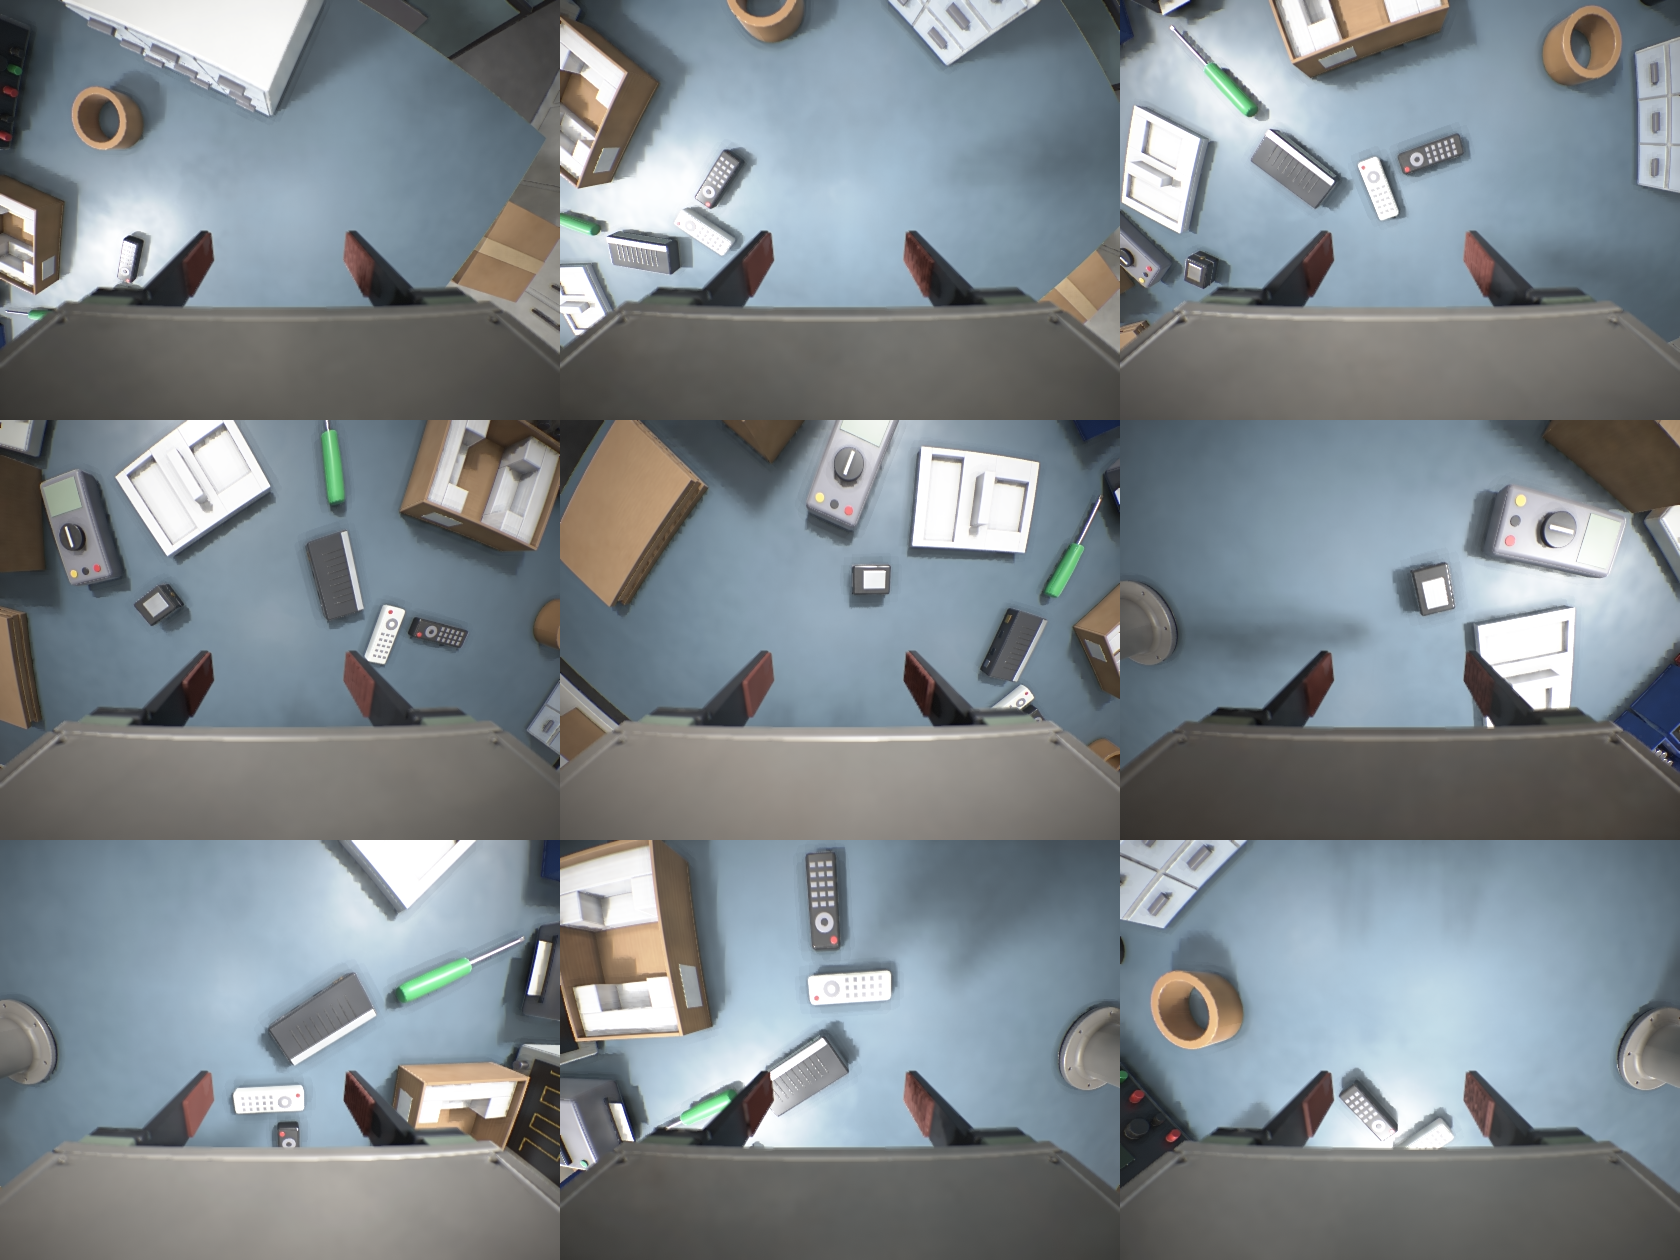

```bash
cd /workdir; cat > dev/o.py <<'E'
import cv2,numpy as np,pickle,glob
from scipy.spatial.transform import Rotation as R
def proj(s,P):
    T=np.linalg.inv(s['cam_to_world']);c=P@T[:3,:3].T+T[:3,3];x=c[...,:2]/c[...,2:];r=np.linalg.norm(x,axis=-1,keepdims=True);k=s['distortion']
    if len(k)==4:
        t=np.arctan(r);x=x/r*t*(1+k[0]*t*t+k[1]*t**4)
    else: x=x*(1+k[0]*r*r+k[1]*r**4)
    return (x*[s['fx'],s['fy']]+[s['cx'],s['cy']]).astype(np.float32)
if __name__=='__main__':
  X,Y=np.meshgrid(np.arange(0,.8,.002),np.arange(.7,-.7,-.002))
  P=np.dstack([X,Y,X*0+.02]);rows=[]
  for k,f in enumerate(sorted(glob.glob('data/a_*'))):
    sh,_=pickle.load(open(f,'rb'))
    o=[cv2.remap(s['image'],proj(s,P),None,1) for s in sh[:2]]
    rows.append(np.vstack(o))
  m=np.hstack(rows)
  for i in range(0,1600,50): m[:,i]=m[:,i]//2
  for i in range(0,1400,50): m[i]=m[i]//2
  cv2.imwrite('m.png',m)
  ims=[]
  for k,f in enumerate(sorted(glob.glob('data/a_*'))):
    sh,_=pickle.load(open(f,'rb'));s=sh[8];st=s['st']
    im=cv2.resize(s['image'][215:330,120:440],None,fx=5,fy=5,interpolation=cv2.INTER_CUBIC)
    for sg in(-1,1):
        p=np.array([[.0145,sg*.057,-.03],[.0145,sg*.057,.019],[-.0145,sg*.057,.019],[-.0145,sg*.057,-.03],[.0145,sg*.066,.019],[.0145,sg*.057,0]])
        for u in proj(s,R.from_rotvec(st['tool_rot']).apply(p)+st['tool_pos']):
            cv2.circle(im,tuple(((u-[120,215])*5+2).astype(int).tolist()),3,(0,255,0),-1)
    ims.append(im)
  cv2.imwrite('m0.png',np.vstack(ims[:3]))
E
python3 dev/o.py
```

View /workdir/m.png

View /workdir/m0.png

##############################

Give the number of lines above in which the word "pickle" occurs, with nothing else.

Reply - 3